Credo sia particolarmente interessante parlarne tra di noi, anche perché
si tratta di una tipologia occupazionale che le organizzazioni sindacali
faticano notevolmente ad intercettare, nonostante le difficoltà
e l’insoddisfazione, come vedremo, abbastanza diffuse tra questi
lavoratori. Mi sembra quindi interessante, proporre alcune informazioni
desunte dalle indagini che vari istituti di ricerca, come ad esempio il
Censis o l'Eurispes, hanno condotto su questo fenomeno. La distribuzione
generale dei lavoratori atipici pare sia concentrata soprattutto su tre
tipologie contrattuali: i lavoratori a progetto, quelli legati da contratti
occasionali, e quelli con contratto di collaboratore coordinato e continuativo.

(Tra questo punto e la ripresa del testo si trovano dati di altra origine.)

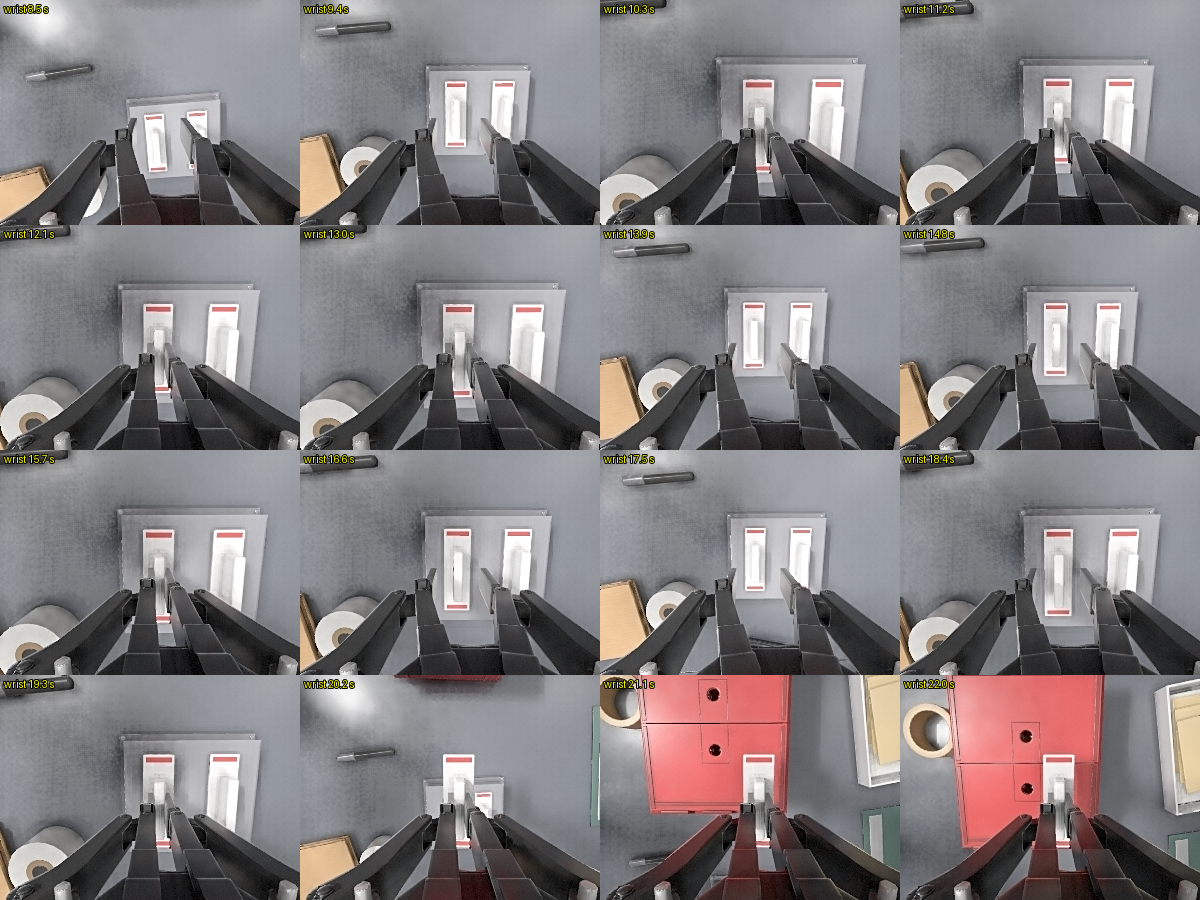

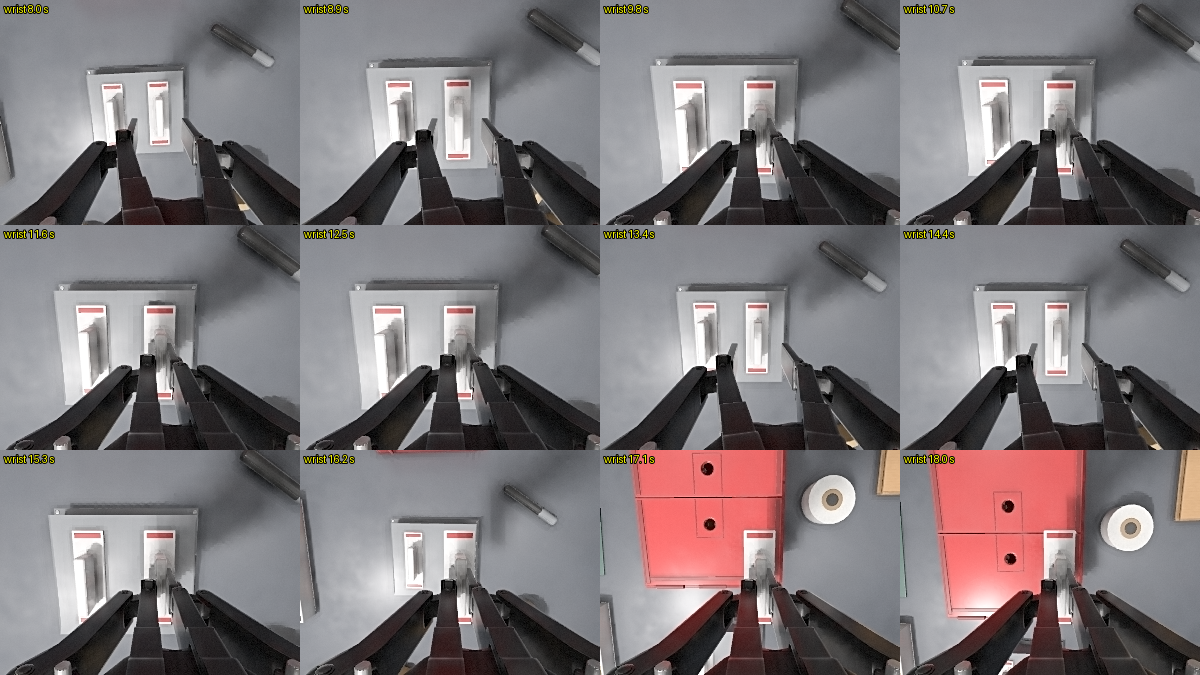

Soltanto poco meno del 10% lavora tramite agenzie interinali, e circa
il 5% con un contratto di inserimento. Ma il primo dato che colpisce è
che oltre il 60% degli intervistati, un po' di più se donne, ha
sempre lavorato con contratti atipici. Questo significa che il lavoro
flessibile e precario non rappresenta più una sorta di anticamera,
onerosa ma necessaria, al lavoro continuativo, ma che si sta consolidando
sempre di più come una modalità costante e potenzialmente
“per la vita” di occupazione. L'altro dato che colpisce, ma
che è la conseguenza di questa prima considerazione, è che
si tratta di una modalità lavorativa costante e non più
soltanto riservata ai più giovani: più del 65% di quanti
hanno più di 26 ed anche più di trent'anni, ha infatti sempre
lavorato con contratti atipici. Non soltanto, tra questi non troviamo
persone con scarsa qualificazione professionale, ma troviamo bene più
dell'80% di laureati e più del 50% di laureati con master o specializzazione
post laurea. Questo,
tanto per sgombrare subito il campo da due idee: che il lavoro atipico
e precario sia una sorta di introduzione obbligata, ad un mondo del lavoro
che potrà poi offrire posizioni "normali", e che il lavoro
atipico e precario sia appannaggio soprattutto dei lavoratori meno qualificati
e più giovani. Infatti, più del 30% degli intervistati lavora
con contratti atipici da più di cinque o anche più di 10
anni. Più della metà di questi intervistati, non è
quindi riuscita ad approdare ad una situazione lavorativa stabile nell'arco
di cinque ma anche di dieci anni di impegno lavorativo e molti, moltissimi,
lavorano con lo stesso datore di lavoro da più di cinque - dieci
anni, con un contratto atipico che pare sia, per queste persone, decisamente
e fortemente tipico. Inoltre, questa tipicità dell’atipicità,
è tanto più diffusa quanto maggiore è l'età
del lavoratore, ad ulteriore conferma, se ce ne fosse bisogno, della sostanziale
normalità di questa apparentemente eccezionale collocazione occupazionale.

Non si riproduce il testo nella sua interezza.